My officemate doesn't remember when file names had to be 8 characters or less
Ha! Wait, that wasn't that long ago, was it? Was it?
No. Especially if you count
today.
There's still a surprisingly large number of businesses that are content to run on Windows 3.11, and still stuck with the eight character limit.
My officemate doesn't remember when file names had to be 8 characters or less (it was 8, right?). Damn, I'm old.

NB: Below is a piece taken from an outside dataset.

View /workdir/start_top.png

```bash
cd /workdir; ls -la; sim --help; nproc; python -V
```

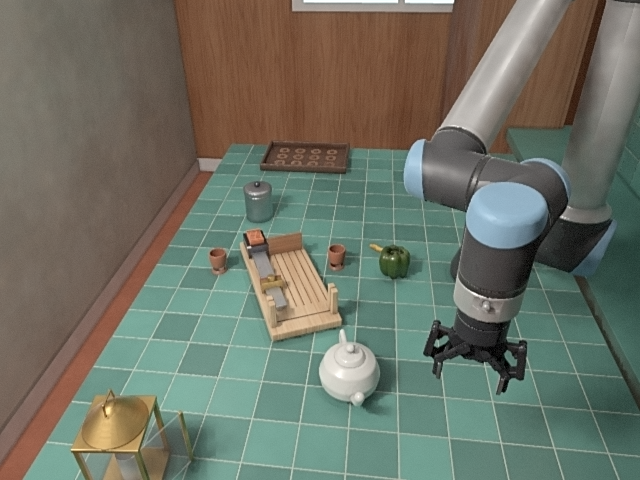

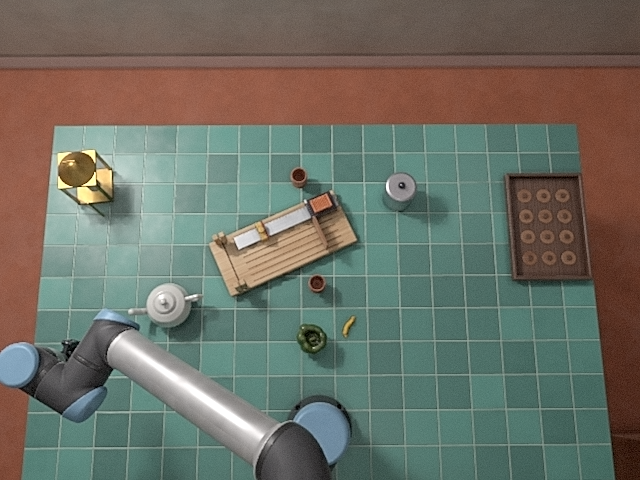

What I remember is laughing at PC users while cheerfully naming my files any damn thing on my Mac. Good times, good times.
Ha! Wait, that wasn't that long ago, was it? Was it?
Um, Windows 95 was the first Microsoft OS that supported long file names. So most college freshmen have never faced the short filename issue.
What I remember is laughing at PC users while cheerfully naming my files any damn thing on my Mac. Good times, good times.
Back in those days, I couldn't afford a Mac. My first PC was a Leading Edge XT clone - I got it for $400 new because it was discontinued.
My officemate doesn't remember when file names had to be 8 characters or less (it was 8, right?). Damn, I'm old.
2006.
I mean, if you use Captiva ImageAccel. Parts of that application
for sale today for mucho dinero
will break if you try and put files in directories (remember when they were called that, and not folders?) with long file names.
My Mac Performa had to walk uphill both ways through 12 feet of snow to get to the internet.
I think the Windows-standard DOS FTP program can't deal with filenames of more than 8 chars to this day. I'd go about retrieving MYFILE~1.doc all the time. (That's how it truncated stuff.) And till just recently, I was still using the free Paint Shop Pro, which worked on Windows 98+, and required short filenames.
The first couple computers I used had the OS built in (in EPROM or something). The first time I used a PC, I was thinking, "What is this DOS thing and why do I need it?" (That was for a work-study programming job. I programmed in qbasic.)
Now I feel kinda bad.
Pshaw. Just don't have lilies in your apartment when you invite me over, and we're good.
Captiva InputAccel is one of the top two enterprise capture applications now on the market. It costs a fair chunk of change, and does a boatload of nifty things. Handle long filenames and support rightclicking over thumbnails aren't so much in that boat.